Há cerca de uma semana, começaram a aparecer memes e tweets, alegando que Shakespeare usou um período de quarentena para escrever uma das suas mais famosas peças, O Rei Lear. Terá sido quando um surto de peste – segundo a história, derivado da chamada peste bubónica – chegou a Londres em 1606 e levou ao encerramento do teatro onde as suas peças eram representadas, o Globe, obrigando Shakespeare a isolar-se em casa para escapar ao contágio.

Posto isto, agora sim, se calhar vais tirar o pó ao romance que andas a escrever há anos… Mas Shakespeare não foi o único génio a elevar a fasquia da produtividade em tempos de isolamento. Em baixo contamos-te como Isaac Newton terá aproveitado outro surto de peste em Londres e a consequente quarentena para melhorar os seus cálculos e criar a Teoria da Gravidade e as bases da Física clássica e como Albert Camus se inspirou no surto de cólera em Oran, na Argélia, para escrever A Peste, um dos bastiões da filosofia existencialista.

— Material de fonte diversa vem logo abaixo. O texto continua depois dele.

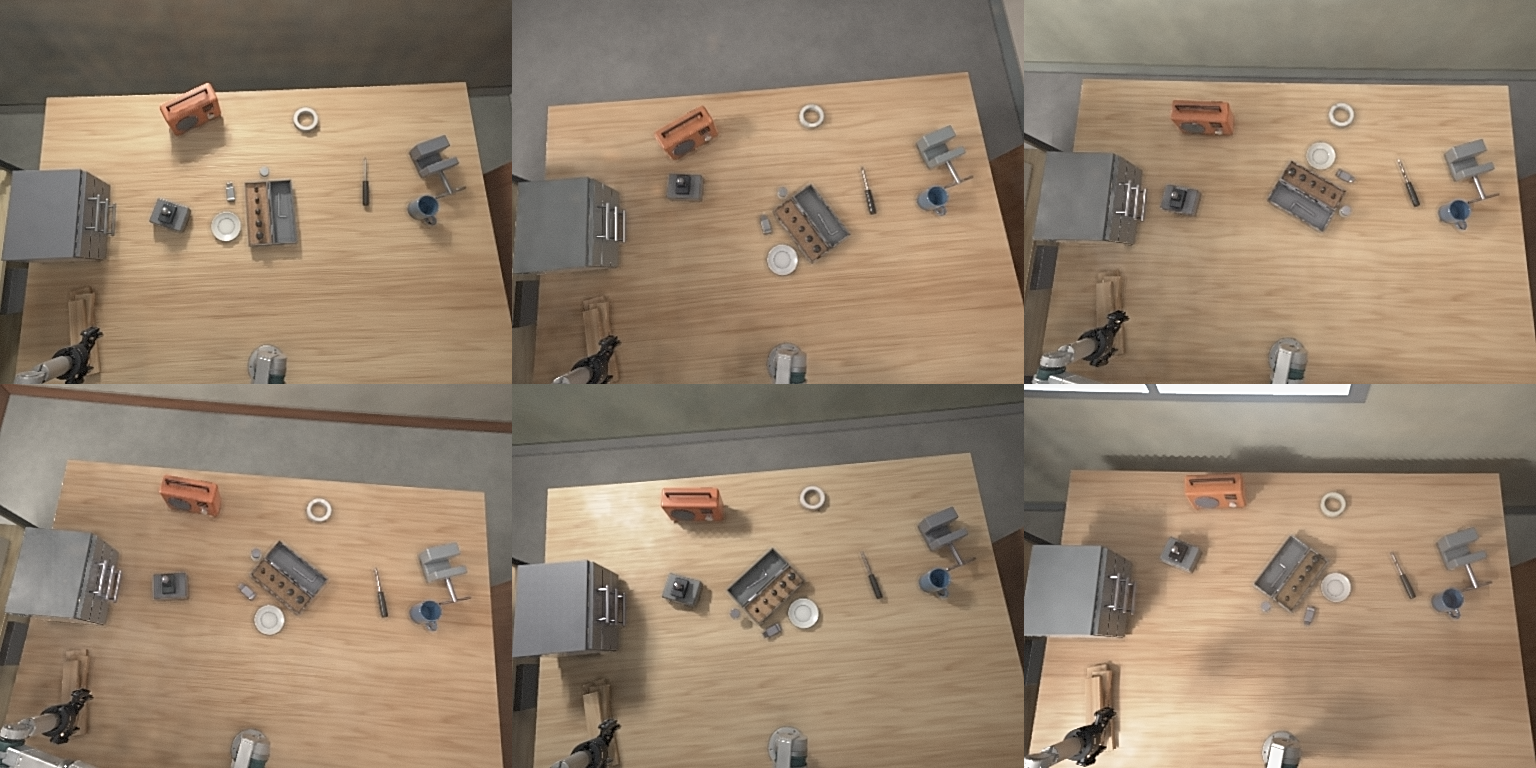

William Shakespeare e O Rei Lear

Depois da avalanche de tweets sobre o feito de The Bard, e a resposta até saudável dos internautas, Andrew Dickson, especialista em Shakespeare e no Teatro Globe, investigou a veracidade da história e publicou um artigo no The Guardian onde analisa os efeitos da quarentena na produção literária do autor.

Refere que o efeito dos surtos de peste que invadiram a Europa entre os séculos XIV e XVII naqueles que viviam do teatro teve muito impacto, e foi imediato, tal como hoje. Para piorar a situação à altura, acreditava-se que os atores e todos os envolvidos na área da representação estavam no centro da vida desregrada de parte da população e eram a causa “dos castigos divinos”. “Como um pregador da época disse: ‘A causa das pragas é o pecado, e a causa do pecado são as peças’.”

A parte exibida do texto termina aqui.